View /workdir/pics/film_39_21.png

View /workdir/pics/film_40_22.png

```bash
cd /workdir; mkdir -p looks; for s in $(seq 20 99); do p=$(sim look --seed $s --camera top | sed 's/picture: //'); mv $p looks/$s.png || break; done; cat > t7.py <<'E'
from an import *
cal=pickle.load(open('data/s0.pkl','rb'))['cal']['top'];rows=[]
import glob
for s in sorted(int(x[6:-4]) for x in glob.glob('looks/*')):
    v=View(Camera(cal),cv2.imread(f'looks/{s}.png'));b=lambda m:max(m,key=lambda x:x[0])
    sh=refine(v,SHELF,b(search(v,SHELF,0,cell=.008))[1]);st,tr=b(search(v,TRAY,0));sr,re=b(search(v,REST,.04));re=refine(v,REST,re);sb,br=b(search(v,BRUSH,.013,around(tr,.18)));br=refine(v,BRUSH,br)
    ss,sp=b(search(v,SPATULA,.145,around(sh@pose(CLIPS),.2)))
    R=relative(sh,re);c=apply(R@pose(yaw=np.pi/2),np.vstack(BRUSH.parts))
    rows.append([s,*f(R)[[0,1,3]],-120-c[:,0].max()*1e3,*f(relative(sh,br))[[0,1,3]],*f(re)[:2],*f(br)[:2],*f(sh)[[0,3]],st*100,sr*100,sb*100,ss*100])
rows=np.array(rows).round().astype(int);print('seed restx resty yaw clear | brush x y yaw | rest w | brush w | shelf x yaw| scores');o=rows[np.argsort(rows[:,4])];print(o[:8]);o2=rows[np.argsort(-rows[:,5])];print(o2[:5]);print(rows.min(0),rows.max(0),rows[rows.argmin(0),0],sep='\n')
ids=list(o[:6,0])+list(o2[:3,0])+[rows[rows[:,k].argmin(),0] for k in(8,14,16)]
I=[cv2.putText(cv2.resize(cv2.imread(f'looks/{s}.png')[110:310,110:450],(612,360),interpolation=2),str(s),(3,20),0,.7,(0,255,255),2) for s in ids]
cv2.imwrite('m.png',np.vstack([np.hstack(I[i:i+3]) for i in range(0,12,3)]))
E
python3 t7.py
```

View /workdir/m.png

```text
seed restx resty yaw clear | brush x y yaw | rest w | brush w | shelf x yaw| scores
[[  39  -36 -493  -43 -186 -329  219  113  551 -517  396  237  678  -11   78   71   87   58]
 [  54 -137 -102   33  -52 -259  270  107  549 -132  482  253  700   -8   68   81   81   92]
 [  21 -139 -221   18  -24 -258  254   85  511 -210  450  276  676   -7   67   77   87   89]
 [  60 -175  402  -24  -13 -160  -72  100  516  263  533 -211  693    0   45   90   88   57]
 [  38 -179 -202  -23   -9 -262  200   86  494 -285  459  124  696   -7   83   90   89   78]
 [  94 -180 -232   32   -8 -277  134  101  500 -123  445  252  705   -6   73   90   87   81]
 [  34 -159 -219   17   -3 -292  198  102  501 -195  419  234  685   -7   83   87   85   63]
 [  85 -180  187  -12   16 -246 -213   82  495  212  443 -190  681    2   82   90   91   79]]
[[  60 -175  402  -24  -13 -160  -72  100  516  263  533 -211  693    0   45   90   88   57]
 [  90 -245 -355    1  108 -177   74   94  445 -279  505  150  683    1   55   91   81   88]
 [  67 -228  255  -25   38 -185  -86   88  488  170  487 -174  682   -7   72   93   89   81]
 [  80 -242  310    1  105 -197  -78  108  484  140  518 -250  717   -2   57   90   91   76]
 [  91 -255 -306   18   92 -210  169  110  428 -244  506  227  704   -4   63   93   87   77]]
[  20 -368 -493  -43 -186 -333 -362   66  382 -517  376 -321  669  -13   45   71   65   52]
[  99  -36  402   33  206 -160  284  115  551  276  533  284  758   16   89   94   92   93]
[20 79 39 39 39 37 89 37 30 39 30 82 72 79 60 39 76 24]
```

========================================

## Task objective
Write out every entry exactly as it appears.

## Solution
View /workdir/pics/film_39_21.png

View /workdir/pics/film_40_22.png

```bash
cd /workdir; mkdir -p looks; for s in $(seq 20 99); do p=$(sim look --seed $s --camera top | sed 's/picture: //'); mv $p looks/$s.png || break; done; cat > t7.py <<'E'
from an import *
cal=pickle.load(open('data/s0.pkl','rb'))['cal']['top'];rows=[]
import glob
for s in sorted(int(x[6:-4]) for x in glob.glob('looks/*')):
    v=View(Camera(cal),cv2.imread(f'looks/{s}.png'));b=lambda m:max(m,key=lambda x:x[0])
    sh=refine(v,SHELF,b(search(v,SHELF,0,cell=.008))[1]);st,tr=b(search(v,TRAY,0));sr,re=b(search(v,REST,.04));re=refine(v,REST,re);sb,br=b(search(v,BRUSH,.013,around(tr,.18)));br=refine(v,BRUSH,br)
    ss,sp=b(search(v,SPATULA,.145,around(sh@pose(CLIPS),.2)))
    R=relative(sh,re);c=apply(R@pose(yaw=np.pi/2),np.vstack(BRUSH.parts))
    rows.append([s,*f(R)[[0,1,3]],-120-c[:,0].max()*1e3,*f(relative(sh,br))[[0,1,3]],*f(re)[:2],*f(br)[:2],*f(sh)[[0,3]],st*100,sr*100,sb*100,ss*100])
rows=np.array(rows).round().astype(int);print('seed restx resty yaw clear | brush x y yaw | rest w | brush w | shelf x yaw| scores');o=rows[np.argsort(rows[:,4])];print(o[:8]);o2=rows[np.argsort(-rows[:,5])];print(o2[:5]);print(rows.min(0),rows.max(0),rows[rows.argmin(0),0],sep='\n')
ids=list(o[:6,0])+list(o2[:3,0])+[rows[rows[:,k].argmin(),0] for k in(8,14,16)]
I=[cv2.putText(cv2.resize(cv2.imread(f'looks/{s}.png')[110:310,110:450],(612,360),interpolation=2),str(s),(3,20),0,.7,(0,255,255),2) for s in ids]
cv2.imwrite('m.png',np.vstack([np.hstack(I[i:i+3]) for i in range(0,12,3)]))
E
python3 t7.py
```

View /workdir/m.png

```text
seed restx resty yaw clear | brush x y yaw | rest w | brush w | shelf x yaw| scores
[[  39  -36 -493  -43 -186 -329  219  113  551 -517  396  237  678  -11   78   71   87   58]
 [  54 -137 -102   33  -52 -259  270  107  549 -132  482  253  700   -8   68   81   81   92]
 [  21 -139 -221   18  -24 -258  254   85  511 -210  450  276  676   -7   67   77   87   89]
 [  60 -175  402  -24  -13 -160  -72  100  516  263  533 -211  693    0   45   90   88   57]
 [  38 -179 -202  -23   -9 -262  200   86  494 -285  459  124  696   -7   83   90   89   78]
 [  94 -180 -232   32   -8 -277  134  101  500 -123  445  252  705   -6   73   90   87   81]
 [  34 -159 -219   17   -3 -292  198  102  501 -195  419  234  685   -7   83   87   85   63]
 [  85 -180  187  -12   16 -246 -213   82  495  212  443 -190  681    2   82   90   91   79]]
[[  60 -175  402  -24  -13 -160  -72  100  516  263  533 -211  693    0   45   90   88   57]
 [  90 -245 -355    1  108 -177   74   94  445 -279  505  150  683    1   55   91   81   88]
 [  67 -228  255  -25   38 -185  -86   88  488  170  487 -174  682   -7   72   93   89   81]
 [  80 -242  310    1  105 -197  -78  108  484  140  518 -250  717   -2   57   90   91   76]
 [  91 -255 -306   18   92 -210  169  110  428 -244  506  227  704   -4   63   93   87   77]]
[  20 -368 -493  -43 -186 -333 -362   66  382 -517  376 -321  669  -13   45   71   65   52]
[  99  -36  402   33  206 -160  284  115  551  276  533  284  758   16   89   94   92   93]
[20 79 39 39 39 37 89 37 30 39 30 82 72 79 60 39 76 24]
```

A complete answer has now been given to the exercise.